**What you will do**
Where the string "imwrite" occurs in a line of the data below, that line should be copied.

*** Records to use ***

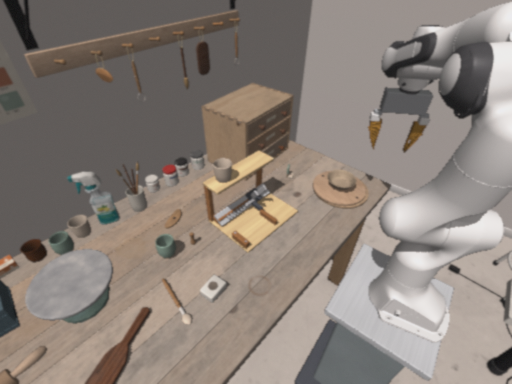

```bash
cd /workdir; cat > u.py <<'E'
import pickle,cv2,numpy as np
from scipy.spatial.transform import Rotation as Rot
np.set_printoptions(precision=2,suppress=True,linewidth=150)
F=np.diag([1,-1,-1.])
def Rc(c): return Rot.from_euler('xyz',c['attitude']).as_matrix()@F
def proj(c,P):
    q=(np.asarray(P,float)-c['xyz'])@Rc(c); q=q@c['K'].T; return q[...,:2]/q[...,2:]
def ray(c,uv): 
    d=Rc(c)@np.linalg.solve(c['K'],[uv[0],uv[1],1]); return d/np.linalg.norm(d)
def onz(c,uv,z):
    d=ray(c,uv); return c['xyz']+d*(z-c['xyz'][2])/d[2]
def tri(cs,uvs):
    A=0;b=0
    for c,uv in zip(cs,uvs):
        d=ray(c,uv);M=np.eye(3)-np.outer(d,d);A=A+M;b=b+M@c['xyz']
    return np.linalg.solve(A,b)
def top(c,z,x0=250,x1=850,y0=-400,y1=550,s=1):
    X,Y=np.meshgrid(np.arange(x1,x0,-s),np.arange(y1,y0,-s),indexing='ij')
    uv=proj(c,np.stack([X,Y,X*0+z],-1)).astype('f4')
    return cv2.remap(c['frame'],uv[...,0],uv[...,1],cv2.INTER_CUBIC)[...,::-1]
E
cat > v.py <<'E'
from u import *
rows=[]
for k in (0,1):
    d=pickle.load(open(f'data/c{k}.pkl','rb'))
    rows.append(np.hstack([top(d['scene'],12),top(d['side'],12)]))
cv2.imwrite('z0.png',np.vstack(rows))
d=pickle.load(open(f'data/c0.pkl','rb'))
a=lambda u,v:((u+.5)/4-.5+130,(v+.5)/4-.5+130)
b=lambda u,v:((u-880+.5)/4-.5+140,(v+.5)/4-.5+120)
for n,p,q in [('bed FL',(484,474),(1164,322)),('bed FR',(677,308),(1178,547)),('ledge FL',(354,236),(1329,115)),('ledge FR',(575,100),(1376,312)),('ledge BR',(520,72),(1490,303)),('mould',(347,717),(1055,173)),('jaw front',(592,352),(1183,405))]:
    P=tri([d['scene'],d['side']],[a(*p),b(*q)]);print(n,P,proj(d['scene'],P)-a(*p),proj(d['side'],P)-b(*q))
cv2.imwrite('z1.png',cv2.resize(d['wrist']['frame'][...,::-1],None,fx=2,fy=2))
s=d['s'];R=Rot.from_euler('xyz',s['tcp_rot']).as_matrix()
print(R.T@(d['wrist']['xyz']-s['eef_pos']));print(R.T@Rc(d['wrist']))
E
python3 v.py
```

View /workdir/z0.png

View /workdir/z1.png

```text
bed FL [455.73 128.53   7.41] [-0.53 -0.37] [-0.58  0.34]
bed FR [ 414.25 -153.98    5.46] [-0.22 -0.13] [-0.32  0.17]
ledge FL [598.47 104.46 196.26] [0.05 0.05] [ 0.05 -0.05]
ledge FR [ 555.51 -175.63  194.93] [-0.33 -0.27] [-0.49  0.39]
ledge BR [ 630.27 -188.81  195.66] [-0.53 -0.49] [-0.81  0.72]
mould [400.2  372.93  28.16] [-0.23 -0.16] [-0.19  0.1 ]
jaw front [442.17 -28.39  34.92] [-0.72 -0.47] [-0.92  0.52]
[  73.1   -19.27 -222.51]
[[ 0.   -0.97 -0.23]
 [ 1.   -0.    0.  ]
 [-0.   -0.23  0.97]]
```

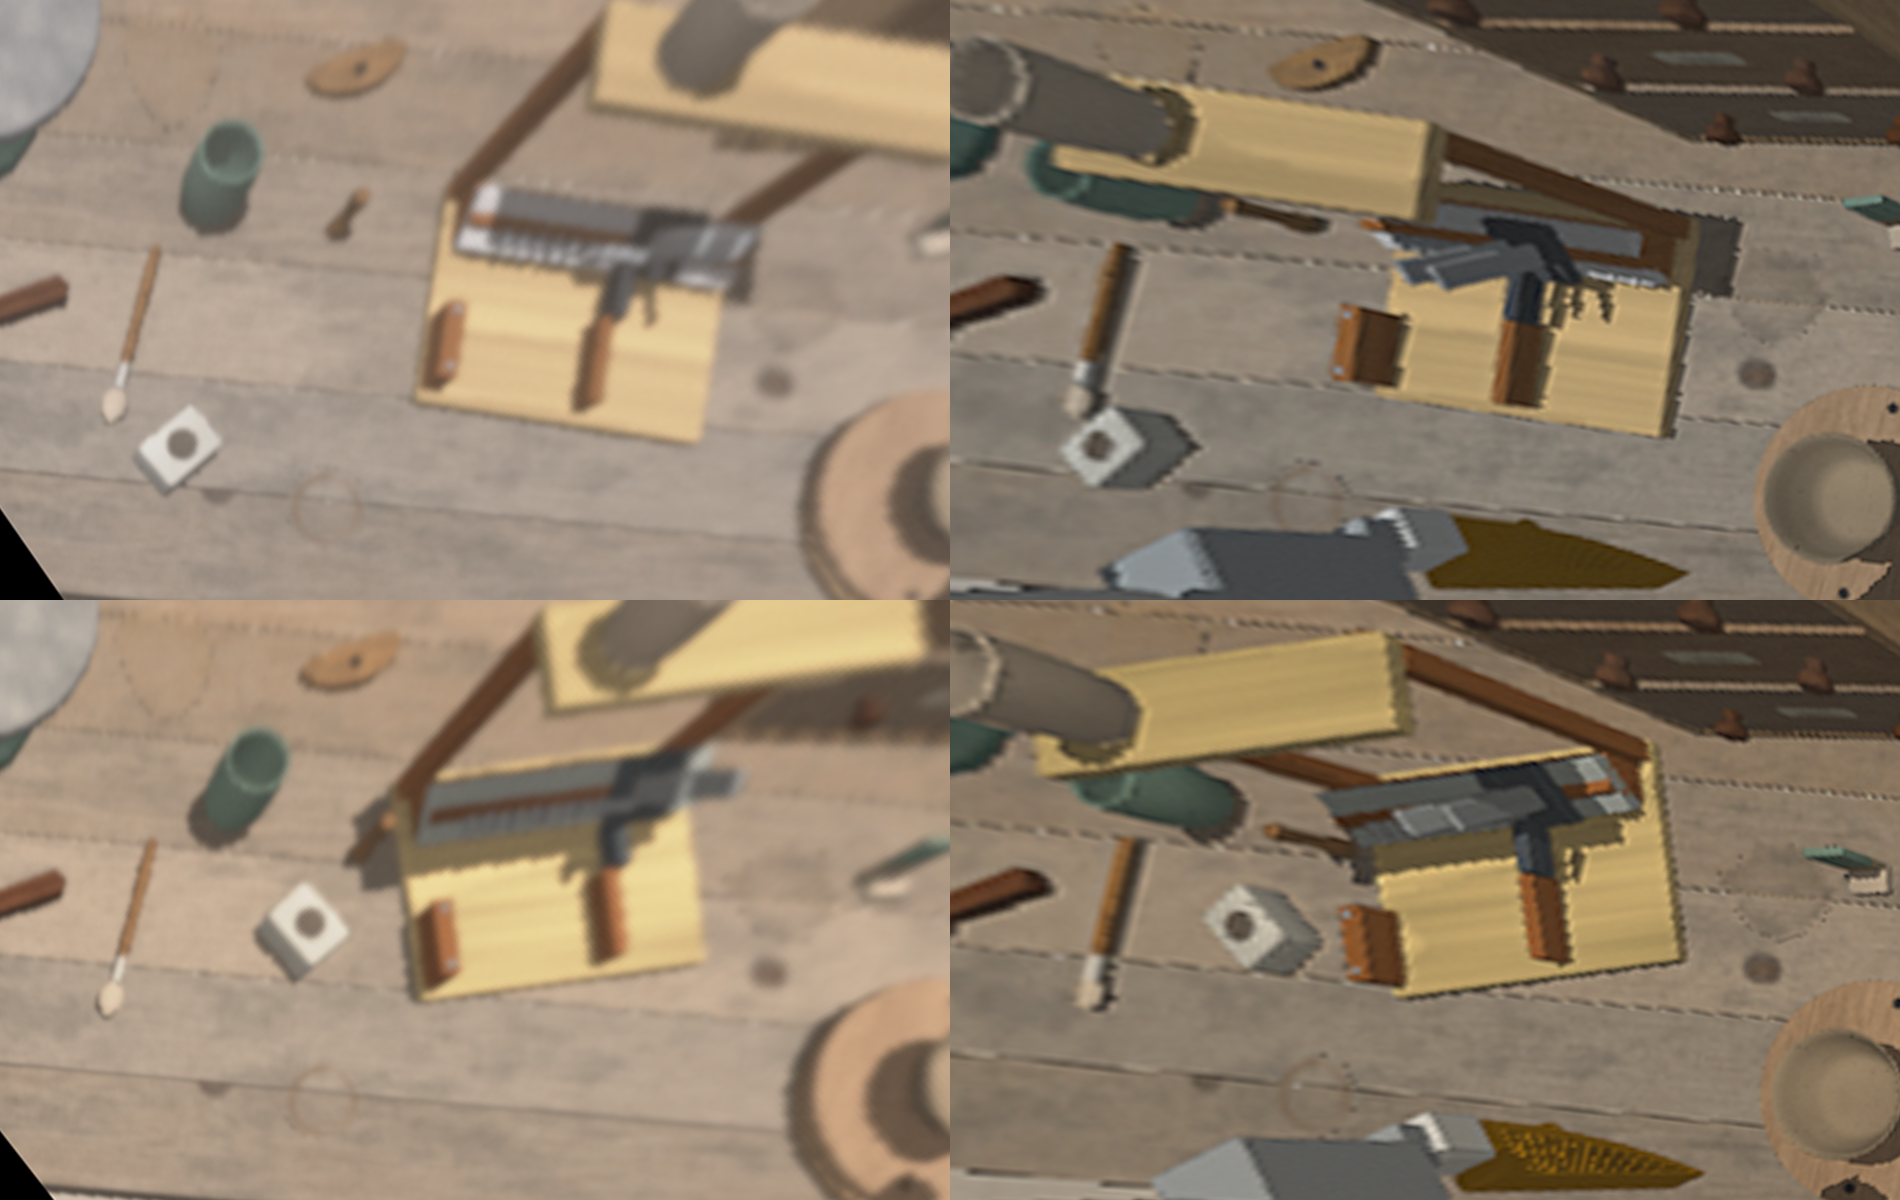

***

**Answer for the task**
cv2.imwrite('z0.png',np.vstack(rows))
cv2.imwrite('z1.png',cv2.resize(d['wrist']['frame'][...,::-1],None,fx=2,fy=2))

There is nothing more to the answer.